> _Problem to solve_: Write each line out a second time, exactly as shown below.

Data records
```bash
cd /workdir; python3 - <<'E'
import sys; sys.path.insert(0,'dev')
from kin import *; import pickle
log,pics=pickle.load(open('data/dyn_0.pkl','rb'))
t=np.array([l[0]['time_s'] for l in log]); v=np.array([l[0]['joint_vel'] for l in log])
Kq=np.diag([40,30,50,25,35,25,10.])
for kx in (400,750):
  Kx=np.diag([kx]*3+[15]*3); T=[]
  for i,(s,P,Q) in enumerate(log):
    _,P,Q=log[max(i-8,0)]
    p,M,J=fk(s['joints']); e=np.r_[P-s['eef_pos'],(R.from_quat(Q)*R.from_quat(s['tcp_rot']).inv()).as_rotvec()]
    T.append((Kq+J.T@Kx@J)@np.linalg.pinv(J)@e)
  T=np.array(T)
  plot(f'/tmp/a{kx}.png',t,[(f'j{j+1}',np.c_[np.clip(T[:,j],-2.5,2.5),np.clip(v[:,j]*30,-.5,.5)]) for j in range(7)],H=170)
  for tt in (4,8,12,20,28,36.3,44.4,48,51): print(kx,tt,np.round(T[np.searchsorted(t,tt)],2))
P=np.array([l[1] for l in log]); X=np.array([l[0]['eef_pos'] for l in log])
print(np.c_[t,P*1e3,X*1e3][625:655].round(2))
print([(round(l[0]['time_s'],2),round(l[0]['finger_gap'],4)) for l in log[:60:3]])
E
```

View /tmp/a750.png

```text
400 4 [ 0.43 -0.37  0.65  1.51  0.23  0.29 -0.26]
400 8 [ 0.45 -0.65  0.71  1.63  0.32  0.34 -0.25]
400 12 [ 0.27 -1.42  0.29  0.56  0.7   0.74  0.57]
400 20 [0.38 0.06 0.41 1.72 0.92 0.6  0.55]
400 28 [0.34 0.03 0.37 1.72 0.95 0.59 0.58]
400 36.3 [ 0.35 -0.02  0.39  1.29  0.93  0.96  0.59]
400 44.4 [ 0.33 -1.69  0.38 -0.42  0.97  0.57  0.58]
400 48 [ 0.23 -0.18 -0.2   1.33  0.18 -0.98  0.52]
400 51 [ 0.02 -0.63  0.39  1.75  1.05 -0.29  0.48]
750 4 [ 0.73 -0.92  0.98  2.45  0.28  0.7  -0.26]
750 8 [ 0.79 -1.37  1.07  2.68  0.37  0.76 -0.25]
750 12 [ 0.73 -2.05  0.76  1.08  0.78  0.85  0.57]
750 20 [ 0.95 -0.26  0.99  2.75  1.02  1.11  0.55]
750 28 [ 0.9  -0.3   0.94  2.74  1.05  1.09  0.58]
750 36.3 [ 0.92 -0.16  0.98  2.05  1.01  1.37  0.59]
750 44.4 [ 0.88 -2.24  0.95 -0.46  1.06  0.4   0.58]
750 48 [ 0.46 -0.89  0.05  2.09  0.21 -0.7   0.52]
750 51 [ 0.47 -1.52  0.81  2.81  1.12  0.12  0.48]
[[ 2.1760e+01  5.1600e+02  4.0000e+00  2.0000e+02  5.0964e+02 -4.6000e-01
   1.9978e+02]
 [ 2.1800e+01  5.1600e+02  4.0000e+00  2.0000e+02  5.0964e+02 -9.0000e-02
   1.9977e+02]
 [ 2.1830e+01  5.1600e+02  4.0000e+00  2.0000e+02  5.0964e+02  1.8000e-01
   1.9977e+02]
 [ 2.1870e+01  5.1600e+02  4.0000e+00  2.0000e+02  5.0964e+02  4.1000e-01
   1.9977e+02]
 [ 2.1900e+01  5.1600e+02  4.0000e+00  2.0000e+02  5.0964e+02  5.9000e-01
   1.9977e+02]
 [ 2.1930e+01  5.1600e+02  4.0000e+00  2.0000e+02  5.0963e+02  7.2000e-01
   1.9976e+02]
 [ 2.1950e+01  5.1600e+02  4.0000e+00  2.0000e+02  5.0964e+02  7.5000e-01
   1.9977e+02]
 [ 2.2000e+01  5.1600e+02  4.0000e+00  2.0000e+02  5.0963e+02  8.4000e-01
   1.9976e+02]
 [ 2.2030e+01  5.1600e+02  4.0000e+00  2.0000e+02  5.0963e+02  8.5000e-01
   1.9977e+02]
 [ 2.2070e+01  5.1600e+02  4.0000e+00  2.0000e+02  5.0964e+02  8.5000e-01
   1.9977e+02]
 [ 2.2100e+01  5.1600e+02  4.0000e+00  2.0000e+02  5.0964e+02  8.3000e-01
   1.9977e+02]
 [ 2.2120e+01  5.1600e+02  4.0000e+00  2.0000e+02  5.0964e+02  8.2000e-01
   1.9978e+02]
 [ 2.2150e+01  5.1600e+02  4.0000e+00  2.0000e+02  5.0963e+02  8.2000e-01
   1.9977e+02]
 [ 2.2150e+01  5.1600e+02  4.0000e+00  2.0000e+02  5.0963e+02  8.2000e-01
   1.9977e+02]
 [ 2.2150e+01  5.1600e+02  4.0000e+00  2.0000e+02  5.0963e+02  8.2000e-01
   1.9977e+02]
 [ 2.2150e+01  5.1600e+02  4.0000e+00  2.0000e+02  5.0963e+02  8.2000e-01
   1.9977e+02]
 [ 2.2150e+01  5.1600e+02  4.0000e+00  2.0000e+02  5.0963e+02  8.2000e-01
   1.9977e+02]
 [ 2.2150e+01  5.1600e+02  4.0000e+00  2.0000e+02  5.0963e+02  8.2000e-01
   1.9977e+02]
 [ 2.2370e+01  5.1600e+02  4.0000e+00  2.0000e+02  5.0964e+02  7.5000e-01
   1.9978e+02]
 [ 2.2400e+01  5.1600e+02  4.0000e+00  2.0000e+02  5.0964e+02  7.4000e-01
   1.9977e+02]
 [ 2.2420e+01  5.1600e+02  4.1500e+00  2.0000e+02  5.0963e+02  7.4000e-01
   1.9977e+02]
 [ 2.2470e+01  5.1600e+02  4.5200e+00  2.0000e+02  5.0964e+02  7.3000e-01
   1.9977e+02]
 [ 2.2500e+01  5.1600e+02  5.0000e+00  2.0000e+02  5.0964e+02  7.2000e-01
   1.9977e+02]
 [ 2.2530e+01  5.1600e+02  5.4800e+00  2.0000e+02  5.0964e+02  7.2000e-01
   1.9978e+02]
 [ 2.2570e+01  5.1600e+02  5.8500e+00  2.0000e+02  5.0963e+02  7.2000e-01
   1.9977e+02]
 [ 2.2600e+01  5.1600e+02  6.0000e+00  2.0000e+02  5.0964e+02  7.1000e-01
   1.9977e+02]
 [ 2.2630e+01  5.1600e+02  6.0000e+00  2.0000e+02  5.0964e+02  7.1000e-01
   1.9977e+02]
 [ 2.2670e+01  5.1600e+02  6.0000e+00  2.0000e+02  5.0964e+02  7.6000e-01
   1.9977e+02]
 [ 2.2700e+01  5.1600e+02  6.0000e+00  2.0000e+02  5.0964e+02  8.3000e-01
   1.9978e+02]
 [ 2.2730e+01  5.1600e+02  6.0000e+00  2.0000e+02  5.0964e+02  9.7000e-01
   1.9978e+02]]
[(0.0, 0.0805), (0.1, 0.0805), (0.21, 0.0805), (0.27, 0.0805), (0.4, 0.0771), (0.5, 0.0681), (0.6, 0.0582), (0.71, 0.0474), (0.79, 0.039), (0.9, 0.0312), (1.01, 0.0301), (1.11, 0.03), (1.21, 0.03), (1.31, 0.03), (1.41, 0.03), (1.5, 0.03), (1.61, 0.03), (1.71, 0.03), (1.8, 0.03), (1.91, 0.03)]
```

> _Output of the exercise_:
```bash
cd /workdir; python3 - <<'E'
import sys; sys.path.insert(0,'dev')
from kin import *; import pickle
log,pics=pickle.load(open('data/dyn_0.pkl','rb'))
t=np.array([l[0]['time_s'] for l in log]); v=np.array([l[0]['joint_vel'] for l in log])
Kq=np.diag([40,30,50,25,35,25,10.])
for kx in (400,750):
  Kx=np.diag([kx]*3+[15]*3); T=[]
  for i,(s,P,Q) in enumerate(log):
    _,P,Q=log[max(i-8,0)]
    p,M,J=fk(s['joints']); e=np.r_[P-s['eef_pos'],(R.from_quat(Q)*R.from_quat(s['tcp_rot']).inv()).as_rotvec()]
    T.append((Kq+J.T@Kx@J)@np.linalg.pinv(J)@e)
  T=np.array(T)
  plot(f'/tmp/a{kx}.png',t,[(f'j{j+1}',np.c_[np.clip(T[:,j],-2.5,2.5),np.clip(v[:,j]*30,-.5,.5)]) for j in range(7)],H=170)
  for tt in (4,8,12,20,28,36.3,44.4,48,51): print(kx,tt,np.round(T[np.searchsorted(t,tt)],2))
P=np.array([l[1] for l in log]); X=np.array([l[0]['eef_pos'] for l in log])
print(np.c_[t,P*1e3,X*1e3][625:655].round(2))
print([(round(l[0]['time_s'],2),round(l[0]['finger_gap'],4)) for l in log[:60:3]])
E
```

View /tmp/a750.png

```text
400 4 [ 0.43 -0.37  0.65  1.51  0.23  0.29 -0.26]
400 8 [ 0.45 -0.65  0.71  1.63  0.32  0.34 -0.25]
400 12 [ 0.27 -1.42  0.29  0.56  0.7   0.74  0.57]
400 20 [0.38 0.06 0.41 1.72 0.92 0.6  0.55]
400 28 [0.34 0.03 0.37 1.72 0.95 0.59 0.58]
400 36.3 [ 0.35 -0.02  0.39  1.29  0.93  0.96  0.59]
400 44.4 [ 0.33 -1.69  0.38 -0.42  0.97  0.57  0.58]
400 48 [ 0.23 -0.18 -0.2   1.33  0.18 -0.98  0.52]
400 51 [ 0.02 -0.63  0.39  1.75  1.05 -0.29  0.48]
750 4 [ 0.73 -0.92  0.98  2.45  0.28  0.7  -0.26]
750 8 [ 0.79 -1.37  1.07  2.68  0.37  0.76 -0.25]
750 12 [ 0.73 -2.05  0.76  1.08  0.78  0.85  0.57]
750 20 [ 0.95 -0.26  0.99  2.75  1.02  1.11  0.55]
750 28 [ 0.9  -0.3   0.94  2.74  1.05  1.09  0.58]
750 36.3 [ 0.92 -0.16  0.98  2.05  1.01  1.37  0.59]
750 44.4 [ 0.88 -2.24  0.95 -0.46  1.06  0.4   0.58]
750 48 [ 0.46 -0.89  0.05  2.09  0.21 -0.7   0.52]
750 51 [ 0.47 -1.52  0.81  2.81  1.12  0.12  0.48]
[[ 2.1760e+01  5.1600e+02  4.0000e+00  2.0000e+02  5.0964e+02 -4.6000e-01
   1.9978e+02]
 [ 2.1800e+01  5.1600e+02  4.0000e+00  2.0000e+02  5.0964e+02 -9.0000e-02
   1.9977e+02]
 [ 2.1830e+01  5.1600e+02  4.0000e+00  2.0000e+02  5.0964e+02  1.8000e-01
   1.9977e+02]
 [ 2.1870e+01  5.1600e+02  4.0000e+00  2.0000e+02  5.0964e+02  4.1000e-01
   1.9977e+02]
 [ 2.1900e+01  5.1600e+02  4.0000e+00  2.0000e+02  5.0964e+02  5.9000e-01
   1.9977e+02]
 [ 2.1930e+01  5.1600e+02  4.0000e+00  2.0000e+02  5.0963e+02  7.2000e-01
   1.9976e+02]
 [ 2.1950e+01  5.1600e+02  4.0000e+00  2.0000e+02  5.0964e+02  7.5000e-01
   1.9977e+02]
 [ 2.2000e+01  5.1600e+02  4.0000e+00  2.0000e+02  5.0963e+02  8.4000e-01
   1.9976e+02]
 [ 2.2030e+01  5.1600e+02  4.0000e+00  2.0000e+02  5.0963e+02  8.5000e-01
   1.9977e+02]
 [ 2.2070e+01  5.1600e+02  4.0000e+00  2.0000e+02  5.0964e+02  8.5000e-01
   1.9977e+02]
 [ 2.2100e+01  5.1600e+02  4.0000e+00  2.0000e+02  5.0964e+02  8.3000e-01
   1.9977e+02]
 [ 2.2120e+01  5.1600e+02  4.0000e+00  2.0000e+02  5.0964e+02  8.2000e-01
   1.9978e+02]
 [ 2.2150e+01  5.1600e+02  4.0000e+00  2.0000e+02  5.0963e+02  8.2000e-01
   1.9977e+02]
 [ 2.2150e+01  5.1600e+02  4.0000e+00  2.0000e+02  5.0963e+02  8.2000e-01
   1.9977e+02]
 [ 2.2150e+01  5.1600e+02  4.0000e+00  2.0000e+02  5.0963e+02  8.2000e-01
   1.9977e+02]
 [ 2.2150e+01  5.1600e+02  4.0000e+00  2.0000e+02  5.0963e+02  8.2000e-01
   1.9977e+02]
 [ 2.2150e+01  5.1600e+02  4.0000e+00  2.0000e+02  5.0963e+02  8.2000e-01
   1.9977e+02]
 [ 2.2150e+01  5.1600e+02  4.0000e+00  2.0000e+02  5.0963e+02  8.2000e-01
   1.9977e+02]
 [ 2.2370e+01  5.1600e+02  4.0000e+00  2.0000e+02  5.0964e+02  7.5000e-01
   1.9978e+02]
 [ 2.2400e+01  5.1600e+02  4.0000e+00  2.0000e+02  5.0964e+02  7.4000e-01
   1.9977e+02]
 [ 2.2420e+01  5.1600e+02  4.1500e+00  2.0000e+02  5.0963e+02  7.4000e-01
   1.9977e+02]
 [ 2.2470e+01  5.1600e+02  4.5200e+00  2.0000e+02  5.0964e+02  7.3000e-01
   1.9977e+02]
 [ 2.2500e+01  5.1600e+02  5.0000e+00  2.0000e+02  5.0964e+02  7.2000e-01
   1.9977e+02]
 [ 2.2530e+01  5.1600e+02  5.4800e+00  2.0000e+02  5.0964e+02  7.2000e-01
   1.9978e+02]
 [ 2.2570e+01  5.1600e+02  5.8500e+00  2.0000e+02  5.0963e+02  7.2000e-01
   1.9977e+02]
 [ 2.2600e+01  5.1600e+02  6.0000e+00  2.0000e+02  5.0964e+02  7.1000e-01
   1.9977e+02]
 [ 2.2630e+01  5.1600e+02  6.0000e+00  2.0000e+02  5.0964e+02  7.1000e-01
   1.9977e+02]
 [ 2.2670e+01  5.1600e+02  6.0000e+00  2.0000e+02  5.0964e+02  7.6000e-01
   1.9977e+02]
 [ 2.2700e+01  5.1600e+02  6.0000e+00  2.0000e+02  5.0964e+02  8.3000e-01
   1.9978e+02]
 [ 2.2730e+01  5.1600e+02  6.0000e+00  2.0000e+02  5.0964e+02  9.7000e-01
   1.9978e+02]]
[(0.0, 0.0805), (0.1, 0.0805), (0.21, 0.0805), (0.27, 0.0805), (0.4, 0.0771), (0.5, 0.0681), (0.6, 0.0582), (0.71, 0.0474), (0.79, 0.039), (0.9, 0.0312), (1.01, 0.0301), (1.11, 0.03), (1.21, 0.03), (1.31, 0.03), (1.41, 0.03), (1.5, 0.03), (1.61, 0.03), (1.71, 0.03), (1.8, 0.03), (1.91, 0.03)]
```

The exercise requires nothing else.